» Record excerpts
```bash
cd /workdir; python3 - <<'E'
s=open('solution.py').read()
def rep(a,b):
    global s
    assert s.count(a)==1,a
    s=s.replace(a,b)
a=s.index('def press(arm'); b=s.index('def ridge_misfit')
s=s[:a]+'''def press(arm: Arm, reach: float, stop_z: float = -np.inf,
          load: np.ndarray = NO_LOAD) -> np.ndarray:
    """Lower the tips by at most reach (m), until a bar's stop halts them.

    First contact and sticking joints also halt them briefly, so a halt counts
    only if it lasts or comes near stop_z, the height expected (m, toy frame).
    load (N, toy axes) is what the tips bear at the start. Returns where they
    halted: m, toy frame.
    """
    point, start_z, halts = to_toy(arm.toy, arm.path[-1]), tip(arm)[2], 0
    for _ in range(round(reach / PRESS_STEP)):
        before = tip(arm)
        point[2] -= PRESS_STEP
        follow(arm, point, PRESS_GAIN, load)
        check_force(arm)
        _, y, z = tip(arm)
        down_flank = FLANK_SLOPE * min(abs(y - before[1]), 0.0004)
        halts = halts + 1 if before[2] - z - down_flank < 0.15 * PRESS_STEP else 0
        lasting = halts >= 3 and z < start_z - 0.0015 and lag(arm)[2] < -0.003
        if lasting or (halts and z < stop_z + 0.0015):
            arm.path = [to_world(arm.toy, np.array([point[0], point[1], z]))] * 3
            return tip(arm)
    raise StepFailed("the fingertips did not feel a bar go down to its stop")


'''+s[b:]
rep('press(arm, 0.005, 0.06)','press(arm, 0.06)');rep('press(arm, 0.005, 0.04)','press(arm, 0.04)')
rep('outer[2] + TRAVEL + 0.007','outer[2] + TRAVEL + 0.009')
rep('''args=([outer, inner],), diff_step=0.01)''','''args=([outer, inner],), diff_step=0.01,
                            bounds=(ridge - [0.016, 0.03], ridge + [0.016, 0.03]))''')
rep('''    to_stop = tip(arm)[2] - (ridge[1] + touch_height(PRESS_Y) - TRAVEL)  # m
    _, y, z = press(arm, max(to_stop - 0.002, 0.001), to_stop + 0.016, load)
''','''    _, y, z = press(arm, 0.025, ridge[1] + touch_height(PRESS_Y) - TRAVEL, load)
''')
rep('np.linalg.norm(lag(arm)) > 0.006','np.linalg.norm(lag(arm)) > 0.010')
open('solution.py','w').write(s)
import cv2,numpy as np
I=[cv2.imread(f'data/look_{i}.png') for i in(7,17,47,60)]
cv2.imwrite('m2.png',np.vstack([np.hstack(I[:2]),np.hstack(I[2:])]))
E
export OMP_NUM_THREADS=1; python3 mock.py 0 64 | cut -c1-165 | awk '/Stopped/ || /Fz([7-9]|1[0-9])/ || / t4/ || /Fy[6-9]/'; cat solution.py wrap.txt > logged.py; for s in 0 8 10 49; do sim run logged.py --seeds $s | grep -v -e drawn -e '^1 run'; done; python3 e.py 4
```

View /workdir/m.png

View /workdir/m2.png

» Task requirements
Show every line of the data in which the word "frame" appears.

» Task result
    only if it lasts or comes near stop_z, the height expected (m, toy frame).
    halted: m, toy frame.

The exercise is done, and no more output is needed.